Cranberry Salsa Dip
Fresh cranberries mixed with jalapenos, green onions, lime juice and cilantro sit atop a platter of softened cream cheese. This absolutely delicious.
Prep Time20 minutes mins
Refrigerate4 hours hrs
Total Time4 hours hrs 20 minutes mins
Servings: 15 - 20 servings
Author: Terri @ that's some good cookin'
- 1 12 ounce bag fresh cranberries
- 1/2-3/4 cup sugar
- 1 bunch green onions, sliced with some of the green tops included
- 1 jalapeno pepper, seeded and chopped
- 1 lime, juiced
- 1/4-1/2 cup chopped cilantro, to taste
- sprinkle of salt
- 2 8 ounce blocks cream cheese, softened
Wash and pick through fresh cranberries. Discard any soft or wrinkled cranberries.
Put cranberries, sugar, green onions, jalapeno, lime juice, cilantro, and salt in a food processor. Pulse until ingredients are a medium coarse consistency.
Put in a bowl, cover and let season for at least 4 hours in the refrigerator.
Spread softened cream cheese on a serving plate. (I divided the cream cheese between two plates.)
Spread salsa over the cream cheese.

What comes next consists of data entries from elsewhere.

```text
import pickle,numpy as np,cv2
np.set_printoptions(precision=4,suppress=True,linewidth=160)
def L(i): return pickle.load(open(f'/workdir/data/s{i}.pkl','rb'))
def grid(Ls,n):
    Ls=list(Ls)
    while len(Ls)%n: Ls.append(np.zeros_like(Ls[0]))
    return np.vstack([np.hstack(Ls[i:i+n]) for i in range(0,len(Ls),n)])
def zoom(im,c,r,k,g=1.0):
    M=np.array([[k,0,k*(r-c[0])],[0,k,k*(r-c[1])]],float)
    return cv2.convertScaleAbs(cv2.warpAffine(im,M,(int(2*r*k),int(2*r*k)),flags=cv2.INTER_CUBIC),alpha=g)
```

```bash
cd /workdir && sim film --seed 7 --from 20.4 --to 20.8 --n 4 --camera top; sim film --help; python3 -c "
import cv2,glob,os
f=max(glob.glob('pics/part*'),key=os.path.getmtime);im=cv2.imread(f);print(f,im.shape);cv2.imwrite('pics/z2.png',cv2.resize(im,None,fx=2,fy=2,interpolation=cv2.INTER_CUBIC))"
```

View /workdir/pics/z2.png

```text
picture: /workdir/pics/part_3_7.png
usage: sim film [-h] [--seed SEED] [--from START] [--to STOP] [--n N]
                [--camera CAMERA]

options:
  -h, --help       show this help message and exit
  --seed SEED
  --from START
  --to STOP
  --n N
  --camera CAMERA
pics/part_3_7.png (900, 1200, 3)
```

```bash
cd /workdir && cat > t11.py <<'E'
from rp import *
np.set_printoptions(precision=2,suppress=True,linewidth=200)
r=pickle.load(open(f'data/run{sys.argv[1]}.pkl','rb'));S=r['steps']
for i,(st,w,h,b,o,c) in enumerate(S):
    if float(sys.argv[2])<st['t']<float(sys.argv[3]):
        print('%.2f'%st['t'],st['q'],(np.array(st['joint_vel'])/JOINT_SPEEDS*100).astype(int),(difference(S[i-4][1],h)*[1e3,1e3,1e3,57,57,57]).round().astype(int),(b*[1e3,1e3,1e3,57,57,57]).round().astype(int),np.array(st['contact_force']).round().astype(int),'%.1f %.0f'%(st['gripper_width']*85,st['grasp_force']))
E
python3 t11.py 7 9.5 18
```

Serve at room temperature.
- Important Note: This dip needs at least 4 hours of chilling time for the flavors to blend. It is bitter when it is first made, but tastes completely different after the flavors have married.
- This dip keeps very well for several days in the refrigeratorr, so it is great for planning ahead.